Obama’s war of choice
Today, President Obama shocked the world by admitting that he doesn’t recoil in horror at the thought of boys marrying boys and girls marrying girls. He officially is no longer squeamish about it, completing an ‘evolution’ whose beginning just happened to coincide with his first run for public office. (A show on Fox—road-testing a ‘flip-flopper’ storyline, above—unearthed an old newspaper clipping tonight where Obama states his support for same-sex marriage, dated immediately prior to the launch of his political career.
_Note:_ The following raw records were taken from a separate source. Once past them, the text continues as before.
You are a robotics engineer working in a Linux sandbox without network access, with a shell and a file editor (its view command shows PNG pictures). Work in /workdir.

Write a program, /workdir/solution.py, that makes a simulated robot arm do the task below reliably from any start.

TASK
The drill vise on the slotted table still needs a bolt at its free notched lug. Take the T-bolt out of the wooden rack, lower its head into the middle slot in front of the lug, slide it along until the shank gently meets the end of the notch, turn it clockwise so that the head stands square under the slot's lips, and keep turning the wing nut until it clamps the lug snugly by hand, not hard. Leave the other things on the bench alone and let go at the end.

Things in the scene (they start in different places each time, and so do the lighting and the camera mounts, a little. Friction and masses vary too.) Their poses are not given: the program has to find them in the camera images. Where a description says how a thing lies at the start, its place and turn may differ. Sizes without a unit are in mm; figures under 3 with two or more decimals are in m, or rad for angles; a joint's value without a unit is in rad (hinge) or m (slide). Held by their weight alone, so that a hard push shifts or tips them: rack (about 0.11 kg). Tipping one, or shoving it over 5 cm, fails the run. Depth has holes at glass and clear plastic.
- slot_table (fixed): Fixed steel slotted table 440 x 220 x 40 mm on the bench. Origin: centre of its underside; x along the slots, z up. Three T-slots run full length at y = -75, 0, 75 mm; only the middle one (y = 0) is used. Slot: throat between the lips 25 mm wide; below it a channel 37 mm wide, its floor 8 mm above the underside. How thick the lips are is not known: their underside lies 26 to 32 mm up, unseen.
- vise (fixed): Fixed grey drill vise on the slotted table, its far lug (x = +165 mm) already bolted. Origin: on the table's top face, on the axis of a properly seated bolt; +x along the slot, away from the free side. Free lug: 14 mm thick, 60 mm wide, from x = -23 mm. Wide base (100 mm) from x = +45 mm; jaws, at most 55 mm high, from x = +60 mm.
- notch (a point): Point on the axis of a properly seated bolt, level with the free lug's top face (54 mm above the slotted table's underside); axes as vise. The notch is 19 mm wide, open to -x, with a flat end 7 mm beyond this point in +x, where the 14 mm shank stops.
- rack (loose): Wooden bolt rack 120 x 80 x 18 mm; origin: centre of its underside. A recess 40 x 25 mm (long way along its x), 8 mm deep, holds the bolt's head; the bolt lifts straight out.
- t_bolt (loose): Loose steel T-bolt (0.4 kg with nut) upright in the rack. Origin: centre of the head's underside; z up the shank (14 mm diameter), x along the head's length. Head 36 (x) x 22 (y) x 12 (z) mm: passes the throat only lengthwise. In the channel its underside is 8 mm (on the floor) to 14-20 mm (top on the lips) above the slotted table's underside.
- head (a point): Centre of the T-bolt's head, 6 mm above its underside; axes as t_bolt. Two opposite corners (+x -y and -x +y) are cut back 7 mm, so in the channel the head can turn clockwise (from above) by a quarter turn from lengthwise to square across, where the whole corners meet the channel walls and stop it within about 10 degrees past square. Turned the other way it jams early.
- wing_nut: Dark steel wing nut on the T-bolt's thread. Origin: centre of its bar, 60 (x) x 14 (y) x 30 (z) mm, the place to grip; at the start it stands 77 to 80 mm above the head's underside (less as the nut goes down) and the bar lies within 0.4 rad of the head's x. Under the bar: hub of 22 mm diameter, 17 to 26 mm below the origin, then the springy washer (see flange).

Makes me think his ‘evolution’ was less a natural process than a well-planned excursion.)
Still, actually hearing him say it was like living something
out of a piece of feverish fan-fiction.
Most people agree that either Joe Biden’s loose lips on Meet
The Press last weekend sunk The President’s
ship, or that Obama stage-managed the MTP incident in order to force this politically radioactive issue into the
spotlight (you gotta love your Fox News conspiracy theorists).
He didn’t shock me by coming out in favor of a progressive
cause that even a casual political profile would suggest ought to be near and
dear to his heart, but he took everyone by surprise by dropping the bomb in the
middle of a slow news week, without the advantage of the bully pulpit one would
think a politico would use to make an announcement of this import.
It turns out, according to since-published reports, that
Obama had already made the decision and was planning a grand roll-out, closer
to the convention this summer, but Joe Biden’s full-throated endorsement last
weekend forced him to move his schedule up.
Now legally, his personal approval has no impact at all.
He’s just voicing his opinion as a citizen, while adding explicitly that as
President, he will make no move to impose his viewpoint upon the country’s
legal process.
But when the President comes out in favor, or opposition to
such a hot-button issue, it’s seismic. It matters. The issue becomes mainstream
political thought immediately. It moves the issue directly to the political
center of the politician’s party, the way W’s invasion of Iraq dragged the
old-school GOP along into the gutter with him, and weakened it so badly that it
fell the next election cycle to an insurgent Tea Party.
Honestly, I can’t figure out the political calculation—and
neither can anyone else—but I don’t care. Pundits from msnbc to Fox Noise are
scratching their heads, trying to figure out what Obama thought he had to gain
politically from doing this, now.
The thing everybody agrees on is that it was risky/crazy,
with no clear big upside. Especially coming one day after critical swing-state
North Carolina voted overwhelmingly to codify gender discrimination. Or maybe
it was because of that?
Only the tell-all tomes of the future know for sure.
From here and now, the only political math that makes any sense at all is that Obama is trying to woo uncommitted voters looking for a candidate to support who has the courage of his convictions, even if said convictions do
not lead the candidate merrily down the Yellow Brick Road to electoral-college victory.
You know, the people who might have crossed party lines and
voted for John McCain on character alone, before he betrayed everything he ever
believed in during the 2008 primaries.
And I’m not even sure those voters exist anymore.
Or perhaps Obama did it strictly out of some grandmaster
political calculation that we won’t see coming for another twenty moves.
To quote Julie Brown from I’m A Blonde, “So What?!” You don’t hear people complaining
today that it took the Civil War to force Lincoln to end slavery, do you?
Political expediency is just as good a reason to do the right thing as any
other.
Welcome back to the family of progressive thinkers, Mr.
President. Confidentially, you never made a very convincing rube.